Neste ponto, o renascimento catalão foi o que conseguiu os maiores louros e fez com que no princípio do século XX a normalização do idioma fosse um feito reconhecido pela maioria das classes sociais como um agente importante do coletivo nacional (ROIG OBIOL, 1998). Da mesma forma, foi a literatura catalã que conseguiu nos anos oitocentistas uma maior variedade nos gêneros e nas estéticas cultivadas, com uma grande qualidade de obras e autores. Essas características particulares de Catalunha, em comparação às micronações citadas anteriormente, podem ser explicadas pelo seu forte cunho erudito com pouca representatividade folclórico- popular, resultado dos estudos linguísticos e literários dos séculos precedentes e da situação de bem estar sócio-econômico de uma comunidade mais urbana e industrial. O que derivou, também, na disparidade de um renascimento erudito e um renascimento popular que não comungavam.

Dessa forma, podemos dizer que no grande grupo do renascimento das línguas periféricas da Espanha, temos uma situação particular para cada uma das micronações. Catalunha foi a que conseguiu as maiores conquistas linguísticas e literárias, tanto pela

valorização da língua nas mais diversas situações cotidianas e camadas sociais, como pela qualidade no desenvolvimento literário no século XIX e XX, chegando a influenciar a literatura em castelhano com o Noucentisme, primeiramente cultivado em letras catalães. Já Galícia, está em uma posição intermediária, por sua condição sócio- econômica não conseguiu um efetivo reconhecimento da língua autóctone no século XIX, mas produziu literatura de qualidade com autores significativos. Entre as três micronações, o País Basco é a que ocupa uma posição mais singela no renascimento, pois não obteve melhores resultados nas letras por conta das dificuldades em sua peculiar situação linguística e por sua limitada tradição literária escrita. No entanto, constitui o que de forma mais forte impregnou-se do nacionalismo de negação a Espanha, o que reveste o País de um radicalismo, causando, no século XX, as manifestações terroristas do grupo separatista basco ETA (Euskadi Ta Askatasuna – País Basco e Liberdade).
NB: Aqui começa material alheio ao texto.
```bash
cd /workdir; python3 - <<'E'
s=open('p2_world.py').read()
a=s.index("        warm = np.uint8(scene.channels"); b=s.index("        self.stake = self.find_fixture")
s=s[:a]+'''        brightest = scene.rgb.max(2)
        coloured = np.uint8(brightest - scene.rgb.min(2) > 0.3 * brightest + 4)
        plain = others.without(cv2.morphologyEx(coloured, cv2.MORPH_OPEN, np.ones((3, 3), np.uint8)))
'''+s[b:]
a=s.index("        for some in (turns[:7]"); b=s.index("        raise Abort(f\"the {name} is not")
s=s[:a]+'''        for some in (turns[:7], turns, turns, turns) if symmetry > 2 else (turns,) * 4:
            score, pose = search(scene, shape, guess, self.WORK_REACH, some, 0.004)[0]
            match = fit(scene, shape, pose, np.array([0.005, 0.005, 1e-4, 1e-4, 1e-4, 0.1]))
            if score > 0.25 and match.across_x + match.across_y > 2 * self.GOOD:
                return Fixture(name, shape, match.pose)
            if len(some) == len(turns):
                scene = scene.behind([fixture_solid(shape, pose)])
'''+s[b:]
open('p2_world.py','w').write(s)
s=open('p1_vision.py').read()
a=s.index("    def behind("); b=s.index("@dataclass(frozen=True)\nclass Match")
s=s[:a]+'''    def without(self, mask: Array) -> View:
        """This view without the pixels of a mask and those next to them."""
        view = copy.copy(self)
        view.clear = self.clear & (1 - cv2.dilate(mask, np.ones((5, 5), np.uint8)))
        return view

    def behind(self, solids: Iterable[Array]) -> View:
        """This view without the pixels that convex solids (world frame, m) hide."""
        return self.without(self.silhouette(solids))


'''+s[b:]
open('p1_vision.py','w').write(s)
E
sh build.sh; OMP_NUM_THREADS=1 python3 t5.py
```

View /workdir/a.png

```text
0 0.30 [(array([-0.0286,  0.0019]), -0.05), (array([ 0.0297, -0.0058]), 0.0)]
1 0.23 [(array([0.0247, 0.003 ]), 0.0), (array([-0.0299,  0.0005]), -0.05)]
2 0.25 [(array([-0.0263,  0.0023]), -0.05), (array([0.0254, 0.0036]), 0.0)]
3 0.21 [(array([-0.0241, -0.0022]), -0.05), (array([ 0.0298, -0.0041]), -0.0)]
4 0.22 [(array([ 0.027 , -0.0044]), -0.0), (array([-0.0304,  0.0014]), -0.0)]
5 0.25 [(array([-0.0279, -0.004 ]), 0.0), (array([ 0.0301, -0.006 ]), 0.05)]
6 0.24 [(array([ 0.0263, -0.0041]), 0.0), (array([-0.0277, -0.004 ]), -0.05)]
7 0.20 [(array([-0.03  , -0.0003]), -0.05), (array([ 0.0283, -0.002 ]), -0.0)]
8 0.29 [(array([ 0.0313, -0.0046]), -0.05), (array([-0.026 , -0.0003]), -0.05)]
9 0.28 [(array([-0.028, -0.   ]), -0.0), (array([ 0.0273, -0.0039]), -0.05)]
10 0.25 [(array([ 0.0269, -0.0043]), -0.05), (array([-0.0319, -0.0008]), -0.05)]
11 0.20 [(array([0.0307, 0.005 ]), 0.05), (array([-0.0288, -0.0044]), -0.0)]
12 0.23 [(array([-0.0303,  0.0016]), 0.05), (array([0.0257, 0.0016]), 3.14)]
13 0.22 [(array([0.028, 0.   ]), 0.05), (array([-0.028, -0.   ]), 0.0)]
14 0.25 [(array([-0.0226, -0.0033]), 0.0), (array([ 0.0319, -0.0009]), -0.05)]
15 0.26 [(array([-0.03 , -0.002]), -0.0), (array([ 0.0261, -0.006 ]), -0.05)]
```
No extremo oposto a toda a efervescência, por um lado, literária e, por outro, nacionalista do renascimento das micronações, principalmente, na segunda metade do século XIX, tem-se paralelamente na literatura em língua castelhana (na literatura espanhola) o eco do desastre político da Espanha do século XIX. Surge a “generación

del 98” e, curiosamente – ou até mesmo paradoxalmente ao contexto renascentista –,

autores de nações periféricas como Miguel de Unamuno (basco) ou Valle-Inclán (galego), por exemplo, buscam suas raízes na Espanha tradicional, naquela em que Castela representava a essência nacional.

Como vemos, a diversidade da Espanha como Estado “plurinacional” se mantém nas histórias dos renascimentos das literaturas periféricas do século XIX – e na história da literatura espanhola –, cada qual com suas minudências. Entre as especificidades das renascenças dessas nações, um caso único de uma figura artística especial e de uma obra literária de valor reconhecido, tanto na história literária galega como na castelhana, interessou-nos de imediato e levou-nos a elaboração dessa dissertação: a vida e a obra de Rosalía de Castro. Por isso, o próximo capítulo é totalmente dedicado a ela, a sua trajetória biográfica e literária que fez com que Rosalía seja reconhecida como ícone dos renascimentos e da luta pela valorização da nação através da língua e da literatura próprias.